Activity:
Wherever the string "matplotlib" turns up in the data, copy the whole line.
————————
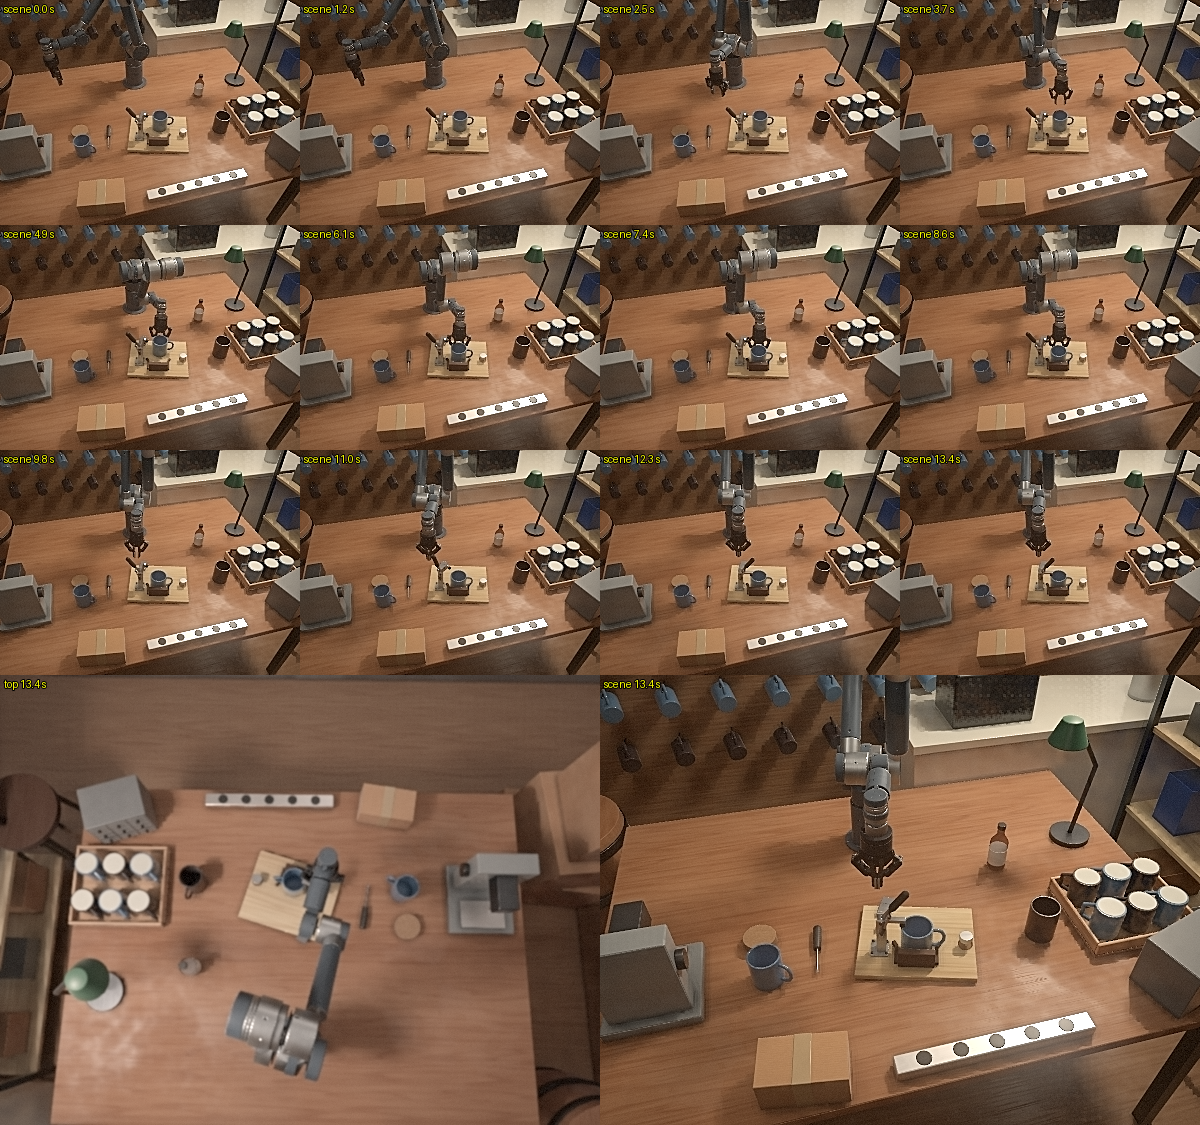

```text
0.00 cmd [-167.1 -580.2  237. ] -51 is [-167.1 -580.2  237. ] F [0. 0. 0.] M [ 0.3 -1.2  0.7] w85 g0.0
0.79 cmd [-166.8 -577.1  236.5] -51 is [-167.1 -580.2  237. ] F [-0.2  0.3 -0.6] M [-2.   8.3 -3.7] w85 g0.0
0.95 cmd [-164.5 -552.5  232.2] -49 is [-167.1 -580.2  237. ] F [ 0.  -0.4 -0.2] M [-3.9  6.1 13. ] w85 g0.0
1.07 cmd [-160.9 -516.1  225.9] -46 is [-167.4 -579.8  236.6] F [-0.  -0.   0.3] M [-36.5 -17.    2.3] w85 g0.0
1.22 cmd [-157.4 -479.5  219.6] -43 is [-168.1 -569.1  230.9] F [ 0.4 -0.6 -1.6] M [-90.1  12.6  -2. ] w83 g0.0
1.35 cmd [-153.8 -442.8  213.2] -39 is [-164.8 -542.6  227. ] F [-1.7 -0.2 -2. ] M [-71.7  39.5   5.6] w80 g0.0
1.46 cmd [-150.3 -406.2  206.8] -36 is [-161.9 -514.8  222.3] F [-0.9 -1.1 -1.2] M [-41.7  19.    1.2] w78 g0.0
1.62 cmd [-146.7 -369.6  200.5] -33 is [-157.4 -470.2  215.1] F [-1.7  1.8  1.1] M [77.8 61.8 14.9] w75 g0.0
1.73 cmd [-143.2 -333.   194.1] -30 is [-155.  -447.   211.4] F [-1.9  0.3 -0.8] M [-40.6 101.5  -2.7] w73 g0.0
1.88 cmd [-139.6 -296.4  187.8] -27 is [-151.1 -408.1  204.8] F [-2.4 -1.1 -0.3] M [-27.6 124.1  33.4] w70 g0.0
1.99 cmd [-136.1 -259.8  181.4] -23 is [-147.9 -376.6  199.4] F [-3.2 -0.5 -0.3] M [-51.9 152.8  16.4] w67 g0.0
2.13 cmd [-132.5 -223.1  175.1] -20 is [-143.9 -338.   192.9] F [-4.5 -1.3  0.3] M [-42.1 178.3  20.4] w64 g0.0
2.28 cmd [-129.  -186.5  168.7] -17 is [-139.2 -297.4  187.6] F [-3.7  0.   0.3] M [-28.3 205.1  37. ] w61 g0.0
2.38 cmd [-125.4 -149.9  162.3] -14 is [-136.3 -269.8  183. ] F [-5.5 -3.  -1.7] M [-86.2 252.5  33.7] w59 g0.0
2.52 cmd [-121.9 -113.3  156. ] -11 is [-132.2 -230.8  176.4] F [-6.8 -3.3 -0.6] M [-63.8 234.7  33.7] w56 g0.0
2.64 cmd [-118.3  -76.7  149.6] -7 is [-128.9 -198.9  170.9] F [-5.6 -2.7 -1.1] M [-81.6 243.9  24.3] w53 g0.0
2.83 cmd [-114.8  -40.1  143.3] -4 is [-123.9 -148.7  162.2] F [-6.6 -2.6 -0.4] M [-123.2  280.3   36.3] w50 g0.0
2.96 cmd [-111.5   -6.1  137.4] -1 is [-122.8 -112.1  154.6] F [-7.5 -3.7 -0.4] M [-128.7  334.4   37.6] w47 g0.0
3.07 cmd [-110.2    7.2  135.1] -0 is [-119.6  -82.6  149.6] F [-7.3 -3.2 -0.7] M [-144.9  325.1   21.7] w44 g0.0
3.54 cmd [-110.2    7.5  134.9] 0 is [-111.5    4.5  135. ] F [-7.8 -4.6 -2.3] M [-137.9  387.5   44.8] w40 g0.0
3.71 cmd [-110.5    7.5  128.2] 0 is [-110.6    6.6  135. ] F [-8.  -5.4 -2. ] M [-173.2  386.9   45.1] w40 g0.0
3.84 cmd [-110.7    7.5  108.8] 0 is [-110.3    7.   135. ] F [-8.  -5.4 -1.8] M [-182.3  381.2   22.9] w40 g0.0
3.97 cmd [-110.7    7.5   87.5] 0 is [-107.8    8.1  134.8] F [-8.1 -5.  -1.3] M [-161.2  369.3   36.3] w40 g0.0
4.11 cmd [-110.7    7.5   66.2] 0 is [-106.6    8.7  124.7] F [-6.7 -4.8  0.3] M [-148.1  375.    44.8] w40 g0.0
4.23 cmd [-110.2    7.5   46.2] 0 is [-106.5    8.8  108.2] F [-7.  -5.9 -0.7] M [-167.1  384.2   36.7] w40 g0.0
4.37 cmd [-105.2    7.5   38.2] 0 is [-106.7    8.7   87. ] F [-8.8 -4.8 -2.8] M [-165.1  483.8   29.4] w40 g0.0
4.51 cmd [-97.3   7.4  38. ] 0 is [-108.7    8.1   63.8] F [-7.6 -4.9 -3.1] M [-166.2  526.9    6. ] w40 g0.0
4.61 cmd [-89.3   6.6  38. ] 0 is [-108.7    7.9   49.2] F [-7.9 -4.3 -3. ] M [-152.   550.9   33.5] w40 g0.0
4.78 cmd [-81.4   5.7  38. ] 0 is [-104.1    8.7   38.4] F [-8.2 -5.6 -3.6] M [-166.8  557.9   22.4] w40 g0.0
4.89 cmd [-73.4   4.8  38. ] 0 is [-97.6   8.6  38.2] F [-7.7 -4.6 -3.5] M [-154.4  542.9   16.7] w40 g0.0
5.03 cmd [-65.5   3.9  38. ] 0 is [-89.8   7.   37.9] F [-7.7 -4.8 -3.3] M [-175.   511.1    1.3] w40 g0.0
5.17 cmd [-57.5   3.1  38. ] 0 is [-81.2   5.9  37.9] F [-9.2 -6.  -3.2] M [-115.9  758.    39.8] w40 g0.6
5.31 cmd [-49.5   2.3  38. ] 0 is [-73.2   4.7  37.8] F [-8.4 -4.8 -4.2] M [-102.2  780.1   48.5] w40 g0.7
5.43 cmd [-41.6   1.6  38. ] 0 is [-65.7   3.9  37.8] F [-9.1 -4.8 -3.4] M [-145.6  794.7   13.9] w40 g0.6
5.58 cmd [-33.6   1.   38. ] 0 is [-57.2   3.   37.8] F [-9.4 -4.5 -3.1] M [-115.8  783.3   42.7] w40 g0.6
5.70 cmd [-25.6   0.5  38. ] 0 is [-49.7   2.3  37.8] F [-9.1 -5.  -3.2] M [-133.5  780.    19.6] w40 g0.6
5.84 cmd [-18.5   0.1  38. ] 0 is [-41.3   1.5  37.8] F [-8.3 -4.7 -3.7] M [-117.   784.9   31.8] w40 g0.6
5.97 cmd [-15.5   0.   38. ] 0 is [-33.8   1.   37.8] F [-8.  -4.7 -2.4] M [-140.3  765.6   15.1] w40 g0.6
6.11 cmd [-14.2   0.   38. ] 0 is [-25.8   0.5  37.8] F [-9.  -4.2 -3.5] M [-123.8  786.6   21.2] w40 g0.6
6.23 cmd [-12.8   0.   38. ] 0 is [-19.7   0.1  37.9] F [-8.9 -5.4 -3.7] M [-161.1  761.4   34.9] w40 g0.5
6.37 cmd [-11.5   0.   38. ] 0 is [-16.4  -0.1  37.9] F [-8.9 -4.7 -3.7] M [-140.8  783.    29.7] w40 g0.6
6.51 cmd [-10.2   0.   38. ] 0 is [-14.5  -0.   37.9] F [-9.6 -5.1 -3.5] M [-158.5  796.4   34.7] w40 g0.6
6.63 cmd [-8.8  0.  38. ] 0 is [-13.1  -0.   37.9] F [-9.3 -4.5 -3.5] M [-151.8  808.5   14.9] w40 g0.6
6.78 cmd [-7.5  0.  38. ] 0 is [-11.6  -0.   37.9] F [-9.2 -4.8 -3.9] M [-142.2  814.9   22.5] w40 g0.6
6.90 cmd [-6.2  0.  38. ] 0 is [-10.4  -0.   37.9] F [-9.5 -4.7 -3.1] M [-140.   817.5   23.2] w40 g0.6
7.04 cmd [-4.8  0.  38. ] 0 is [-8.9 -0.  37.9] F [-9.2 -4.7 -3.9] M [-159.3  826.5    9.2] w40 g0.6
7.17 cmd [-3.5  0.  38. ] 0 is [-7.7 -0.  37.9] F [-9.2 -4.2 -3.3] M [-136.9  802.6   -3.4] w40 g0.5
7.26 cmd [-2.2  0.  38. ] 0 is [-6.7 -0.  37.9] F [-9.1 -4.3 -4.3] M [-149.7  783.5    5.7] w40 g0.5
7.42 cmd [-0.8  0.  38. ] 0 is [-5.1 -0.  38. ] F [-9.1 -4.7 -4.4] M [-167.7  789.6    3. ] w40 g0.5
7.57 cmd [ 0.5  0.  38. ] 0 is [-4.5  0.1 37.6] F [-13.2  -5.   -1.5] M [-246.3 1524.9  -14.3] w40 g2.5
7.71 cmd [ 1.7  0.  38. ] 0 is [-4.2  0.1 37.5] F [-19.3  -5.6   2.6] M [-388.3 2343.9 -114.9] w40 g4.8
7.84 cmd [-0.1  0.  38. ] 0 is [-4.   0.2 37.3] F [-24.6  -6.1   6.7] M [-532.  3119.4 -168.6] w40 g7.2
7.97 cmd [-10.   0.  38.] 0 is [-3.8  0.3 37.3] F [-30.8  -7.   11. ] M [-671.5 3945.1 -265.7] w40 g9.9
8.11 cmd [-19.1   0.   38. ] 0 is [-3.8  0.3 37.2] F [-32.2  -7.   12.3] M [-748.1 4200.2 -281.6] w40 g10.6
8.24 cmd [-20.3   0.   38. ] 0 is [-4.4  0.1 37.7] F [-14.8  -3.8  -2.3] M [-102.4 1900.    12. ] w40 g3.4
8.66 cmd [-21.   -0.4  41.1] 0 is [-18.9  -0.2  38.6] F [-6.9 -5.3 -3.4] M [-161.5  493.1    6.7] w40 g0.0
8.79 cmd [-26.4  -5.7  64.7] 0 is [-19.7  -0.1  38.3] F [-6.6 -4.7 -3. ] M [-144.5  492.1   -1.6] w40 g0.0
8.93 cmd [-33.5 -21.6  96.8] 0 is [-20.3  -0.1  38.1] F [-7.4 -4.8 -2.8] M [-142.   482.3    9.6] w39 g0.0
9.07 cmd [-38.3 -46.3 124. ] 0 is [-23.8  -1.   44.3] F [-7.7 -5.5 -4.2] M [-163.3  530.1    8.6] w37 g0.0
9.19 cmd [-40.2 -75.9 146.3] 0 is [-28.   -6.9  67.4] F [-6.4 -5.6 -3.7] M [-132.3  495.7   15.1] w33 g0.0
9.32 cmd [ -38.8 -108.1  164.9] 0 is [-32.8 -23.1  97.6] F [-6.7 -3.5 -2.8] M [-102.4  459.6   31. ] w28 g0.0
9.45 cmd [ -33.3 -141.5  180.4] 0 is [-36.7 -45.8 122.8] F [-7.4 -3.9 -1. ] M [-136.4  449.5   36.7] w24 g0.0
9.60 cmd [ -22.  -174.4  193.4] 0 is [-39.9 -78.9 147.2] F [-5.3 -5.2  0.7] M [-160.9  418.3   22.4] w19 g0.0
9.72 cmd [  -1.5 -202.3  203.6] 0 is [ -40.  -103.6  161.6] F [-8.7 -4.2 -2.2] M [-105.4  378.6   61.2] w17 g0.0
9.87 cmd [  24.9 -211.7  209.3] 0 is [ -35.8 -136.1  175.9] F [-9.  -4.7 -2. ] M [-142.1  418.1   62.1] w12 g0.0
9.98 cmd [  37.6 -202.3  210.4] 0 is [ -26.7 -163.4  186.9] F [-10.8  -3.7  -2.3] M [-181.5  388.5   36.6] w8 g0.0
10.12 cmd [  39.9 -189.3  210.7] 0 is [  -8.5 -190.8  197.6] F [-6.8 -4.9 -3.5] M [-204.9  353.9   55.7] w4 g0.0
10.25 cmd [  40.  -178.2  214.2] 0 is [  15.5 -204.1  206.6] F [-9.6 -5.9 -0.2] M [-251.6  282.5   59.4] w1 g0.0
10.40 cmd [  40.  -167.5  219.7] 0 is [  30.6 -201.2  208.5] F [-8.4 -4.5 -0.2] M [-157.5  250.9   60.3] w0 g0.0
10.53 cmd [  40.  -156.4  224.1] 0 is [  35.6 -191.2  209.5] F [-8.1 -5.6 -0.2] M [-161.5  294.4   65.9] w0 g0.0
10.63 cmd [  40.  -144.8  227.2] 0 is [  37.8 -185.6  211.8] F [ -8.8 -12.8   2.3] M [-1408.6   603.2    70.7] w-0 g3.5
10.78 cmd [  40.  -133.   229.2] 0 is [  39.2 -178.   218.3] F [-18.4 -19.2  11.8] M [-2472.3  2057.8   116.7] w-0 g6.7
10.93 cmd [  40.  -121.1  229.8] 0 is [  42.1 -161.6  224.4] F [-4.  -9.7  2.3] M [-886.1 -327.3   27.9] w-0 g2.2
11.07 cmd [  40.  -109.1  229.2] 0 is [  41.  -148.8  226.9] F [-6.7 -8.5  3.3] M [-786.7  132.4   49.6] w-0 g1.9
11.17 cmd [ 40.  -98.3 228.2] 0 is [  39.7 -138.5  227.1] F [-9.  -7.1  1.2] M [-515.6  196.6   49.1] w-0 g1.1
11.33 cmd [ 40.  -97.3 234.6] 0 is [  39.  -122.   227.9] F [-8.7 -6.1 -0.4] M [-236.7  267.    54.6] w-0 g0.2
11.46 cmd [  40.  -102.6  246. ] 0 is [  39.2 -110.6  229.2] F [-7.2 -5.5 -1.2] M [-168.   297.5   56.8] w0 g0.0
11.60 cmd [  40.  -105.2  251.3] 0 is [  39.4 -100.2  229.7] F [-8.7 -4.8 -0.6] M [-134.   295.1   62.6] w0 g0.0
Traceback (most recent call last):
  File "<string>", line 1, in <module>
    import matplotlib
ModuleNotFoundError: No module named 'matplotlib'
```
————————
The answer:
    import matplotlib
ModuleNotFoundError: No module named 'matplotlib'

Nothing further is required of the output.